The court rejected the college’s defense based on pretrial evidence that the male stated that his transfer was not a result of health reasons. The court ordered that the case proceed to a jury trial over the issue of whether or not the salary differential is based on legitimate reasons other than gender, as both employees performed similar jobs (Youngblood v. George Wallace Community College (2014BL183122, M.D. Ala. No. 1:13-cv-00033, 7/1/14)).
The community college also claimed it had a general policy of not reducing an employee’s salary as a result of a transfer to a lower paying position. While this defense is sufficient under the Equal Pay Act, the court noted that the college did not produce any written documents confirming this alleged school-wide policy.
The Sixth Circuit Court of Appeals reversed a trial court decision dismissing on summary judgment an ADA claim by an emergency medical technician who was required to proceed to “sex counseling” following her “tumultuous” affair with a married coworker and two emotional outbursts outside the presence of patients. Her supervisor considered her conduct “immoral” and considered her life to be a “mess.”
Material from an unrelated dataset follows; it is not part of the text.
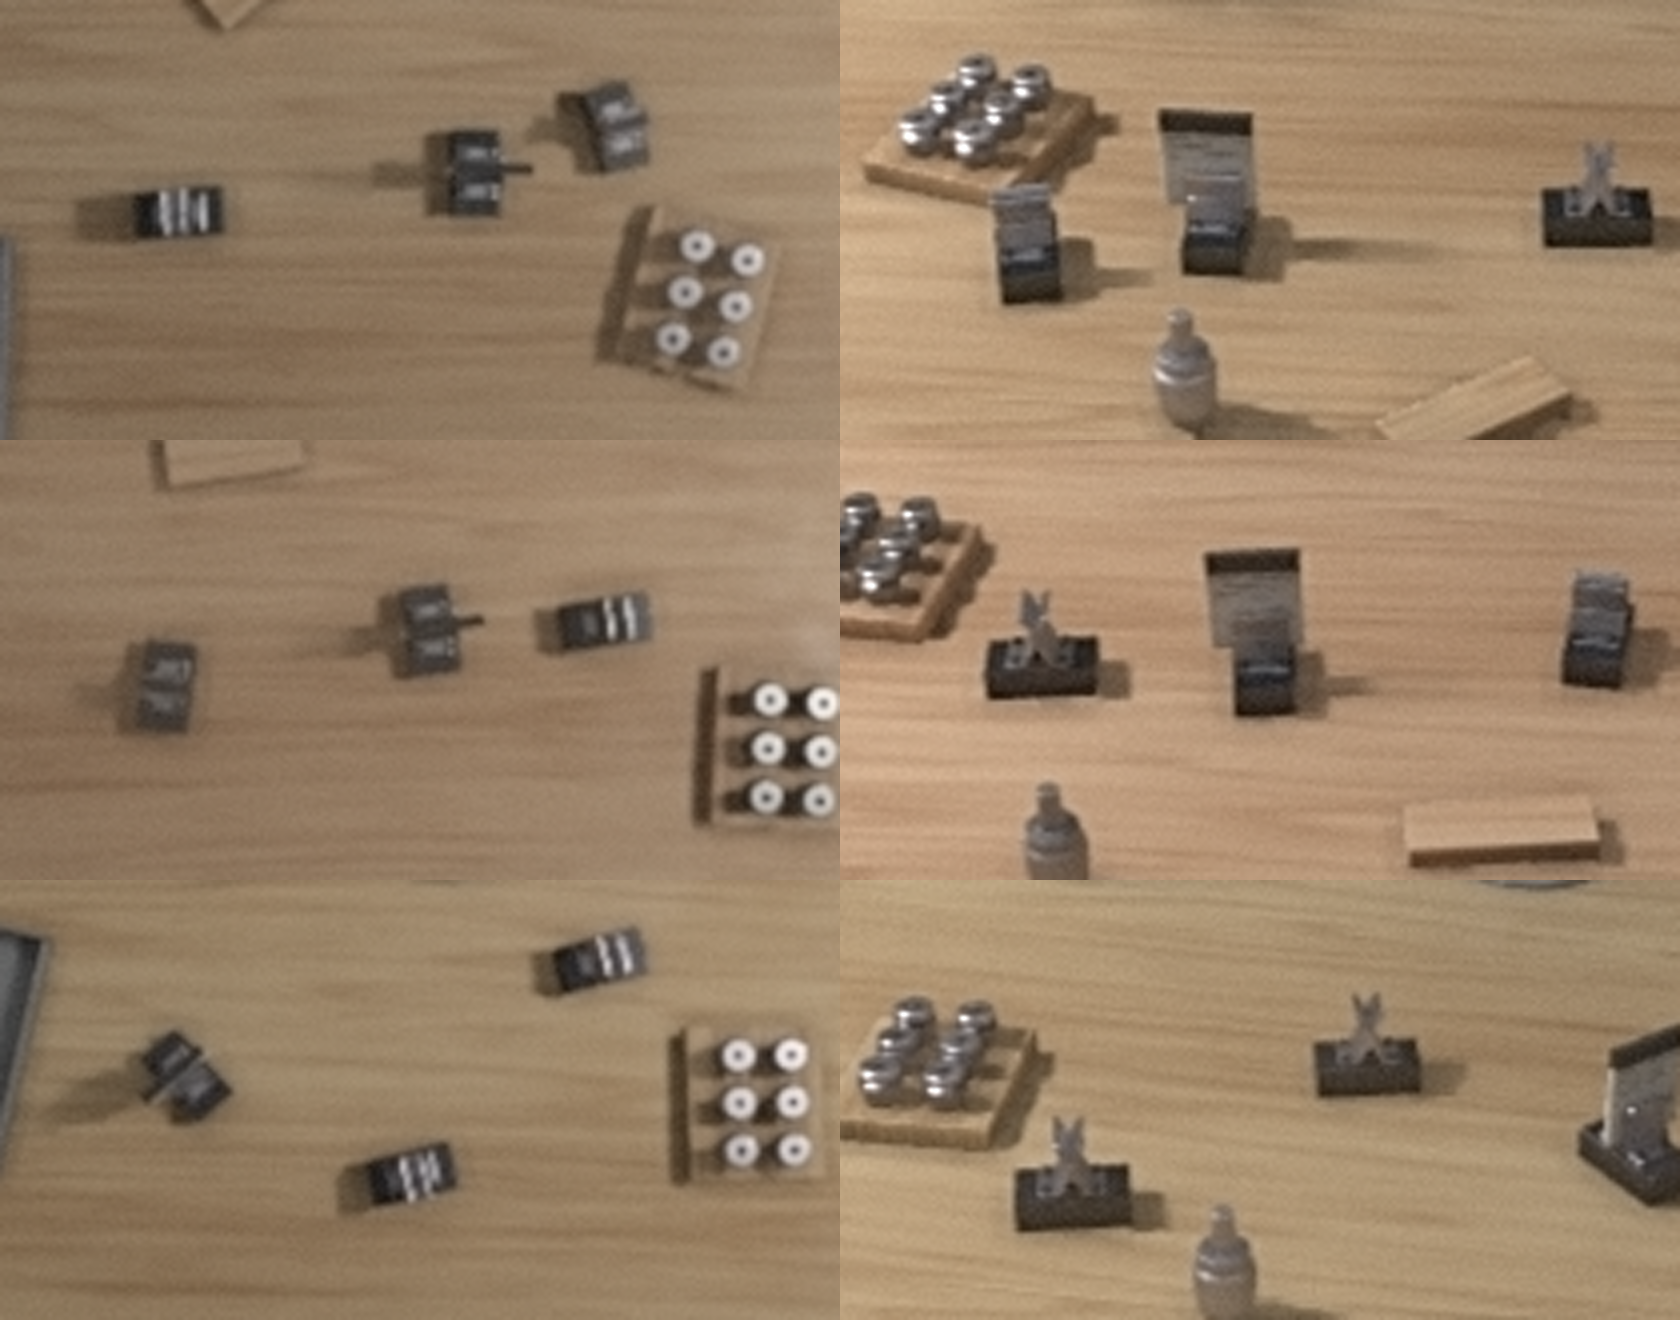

The court of appeals ruled that the supervisor’s decision was based on two isolated outburst incidents, outside the patient context, and therefore was not based on “reasonable medical judgment.” The court also concluded that the supervisor’s decision to order sex counseling was admittedly based on his moralistic condemnation of the plaintiff and was therefore troubling. The court ruled a jury should decide whether there was an ADA violation (Kroll v. White Lake Ambulance Authority (2014 BL 228963, 6th Cir., no. 13-1774, 8/19/14)).
The appeals court emphasized that the plaintiff’s supervisor did not have a reasonable basis for concluding that the plaintiff was unable to perform her essential job functions when he ordered the counseling. The court also concluded that the plaintiff’s emotional outbursts were outside of normal business hours and also outside of the presence of patients, and therefore did not evidence the plaintiff’s impaired ability to perform her job.
The United States Court of Appeals for the Third Circuit reversed a federal trial court dismissal of an FMLA retaliation on summary judgment in favor of a college, holding that the standard “mailbox rule” which presumes that notices placed in the U.S. mail are received in three days, is rebuttable and the plaintiff who claimed she did not receive the FMLA notice of her 12-week FMLA leave limit is entitled to a jury trial over her claims of retaliatory discharge (Lupyan v. Corinthian College (3rd Cir., No. 13-1843, 8/5/14)).
The appeals court reversed the trial court’s dismissal and ordered a jury trial on the FMLA retaliation claim, holding that the plaintiff’s claim that she never received the letter from the college notifying her that she was on time-restricted FMLA leave, which expired after 12 weeks, raised a jury issue over whether the college ever provided the notice. The court of appeals concluded that the college could have notified the plaintiff by certified or registered mail or by electronic means that requires acknowledgement of receipt, but did not do so.
The court held, “In this age of computerized communications and handheld devices it is certainly not expecting too much to require businesses that wish to avoid a material dispute about the receipt of a letter to use some form of mailing that includes a verifiable receipt when mailing something as important as a legally mandated notice.”